Y. Section 48-46-50(A) of the 1976 Code, as added by Act 357 of 2000, is amended to read:
"(A) The Governor shall appoint two commissioners to the Atlantic Compact Commission and may appoint up to two alternate commissioners. These alternate commissioners may participate in meetings of the compact commission in lieu of and upon the request of a South Carolina commissioner. Technical representatives from the Department of Health and Environmental Control, the board, the Department of Administration, the PSC, and other state agencies may participate in relevant portions of meetings of the compact commission upon the request of a commissioner, alternate commissioner, or staff of the compact commission, or as called for in the compact commission bylaws."
Z. Section 48-46-60 of the 1976 Code, as added by Act 357 of 2000, is amended to read:
"Section 48-46-60. (A) The Governor and the board are authorized to take such actions as are necessary to join the Atlantic Compact including, but not limited to, petitioning the Compact Commission for membership and participating in any and all rulemaking processes. South Carolina's membership in the Atlantic Compact pursuant to this chapter is effective July 1, 2000, if by that date the Governor certifies to the General Assembly that the Compact Commission has taken each of the actions specified below.
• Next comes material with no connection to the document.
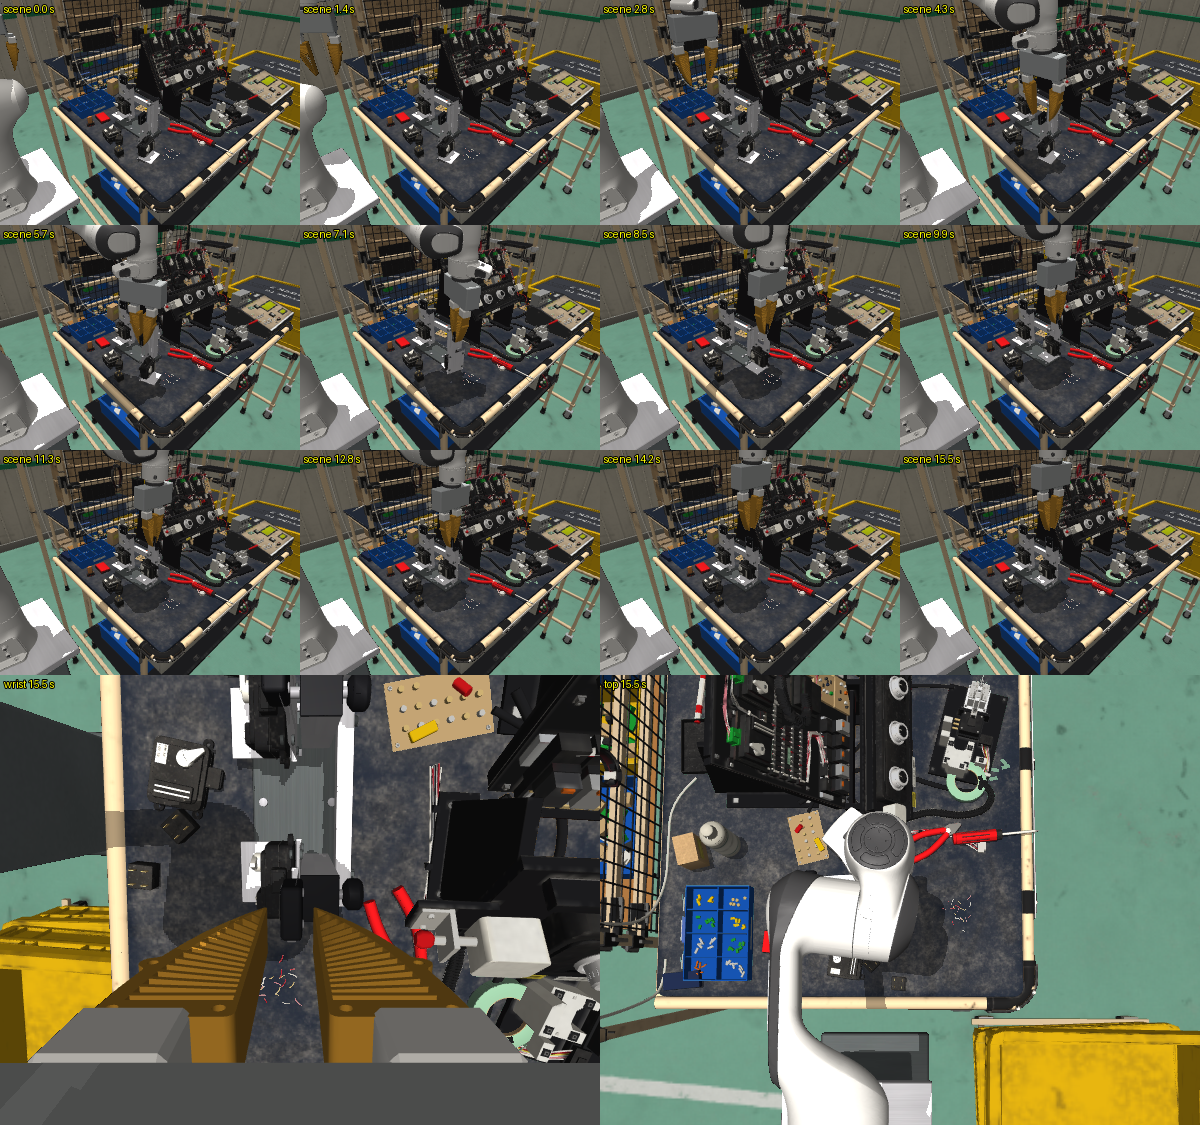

If the Compact Commission by July 1, 2000, has not taken each of the actions specified below, then South Carolina's membership shall become effective as soon thereafter as the Governor certifies that the Atlantic Compact Commission has taken these actions:
(1) adopted a binding regulation or policy in accordance with Article VII(e) of the compact establishing conditions for admission of a party state that are consistent with this act and ordered that South Carolina be declared eligible to be a party state consistent with those conditions;
(2) adopted a binding regulation or policy in accordance with Article IV(i)(11) of the Atlantic Compact authorizing a host state to enter into agreements on behalf of the compact and consistent with criteria established by the compact commission and consistent with the provisions of Section 48-46-40(A)(6)(a) and Section 48-46-50(D) with any person for the importation of waste into the region for purposes of disposal, to the extent that these agreements do not preclude the disposal facility from accepting all regional waste that can reasonably be projected to require disposal at the regional disposal facility consistent with subitem (5)(b) of this section;
(3) adopted a binding regulation or policy in accordance with Article IV(i)(12) of the Atlantic Compact authorizing each regional generator, at the generator's discretion, to ship waste to disposal facilities located outside the Atlantic Compact region;
(4) authorized South Carolina to proceed with plans to establish disposal rates for low-level radioactive waste disposal in a manner consistent with the procedures described in this chapter;
(5) adopted a binding regulation, policy, or order officially designating South Carolina as a volunteer host state for the region's disposal facility, contingent upon South Carolina's membership in the compact, in accordance with Article V.b.1. of the Atlantic Compact, thereby authorizing the following compensation and incentives to South Carolina:
(a) agreement, as evidenced in a policy, regulation, or order that the compact commission will issue a payment of twelve million dollars to the State of South Carolina. Before issuing the twelve million-dollar payment, the compact commission will deduct and retain from this amount seventy thousand dollars, which will be credited as full payment of South Carolina's membership dues in the Atlantic Compact. The remainder of the twelve million-dollar payment must be credited to an account in the State Treasurer's office, separate and distinct from the fund, styled 'Barnwell Economic Development Fund'. This fund, and earnings on this fund which must be credited to the fund, may only be expended for purposes of economic development in the Barnwell County area including, but not limited to, projects of the Barnwell County Economic Development Corporation and projects of the Tri-County alliance which includes Barnwell, Bamberg, and Allendale Counties and projects in the Williston area of Aiken County. Economic development includes, but is not limited to, industrial recruitment, infrastructure construction, improvement, and expansion, and public facilities construction, improvement, and expansion. These funds must be spent according to guidelines established by the Barnwell County governing body and upon approval of the board, and upon recommendation of the department. Expenditures must be authorized by the Barnwell County governing body and with the approval of the board, and upon recommendation of the department. Upon approval of the Barnwell County governing body and the board department, the State Treasurer shall submit the approved funds to the Barnwell County Treasurer for disbursement pursuant to the authorization;
(b) adopted a binding regulation, policy, or order consistent with the regional management plan developed pursuant to Article V(a) of the Atlantic Compact, limiting Connecticut and New Jersey to the use of not more than 800,000 cubic feet of disposal capacity at the regional disposal facility located in Barnwell County, South Carolina, and also ensuring that up to 800,000 cubic feet of disposal capacity remains available for use by Connecticut and New Jersey unless this estimate of need is later revised downward by unanimous consent of the compact commission;
(c) agreement, as evidenced in a policy or regulation, that the compact commission headquarters and office will be relocated to South Carolina within six months of South Carolina's membership; and
(d) agreement, as evidenced in a policy or regulation, that the compact commission will, to the extent practicable, hold a majority of its meetings in the host state for the regional disposal facility.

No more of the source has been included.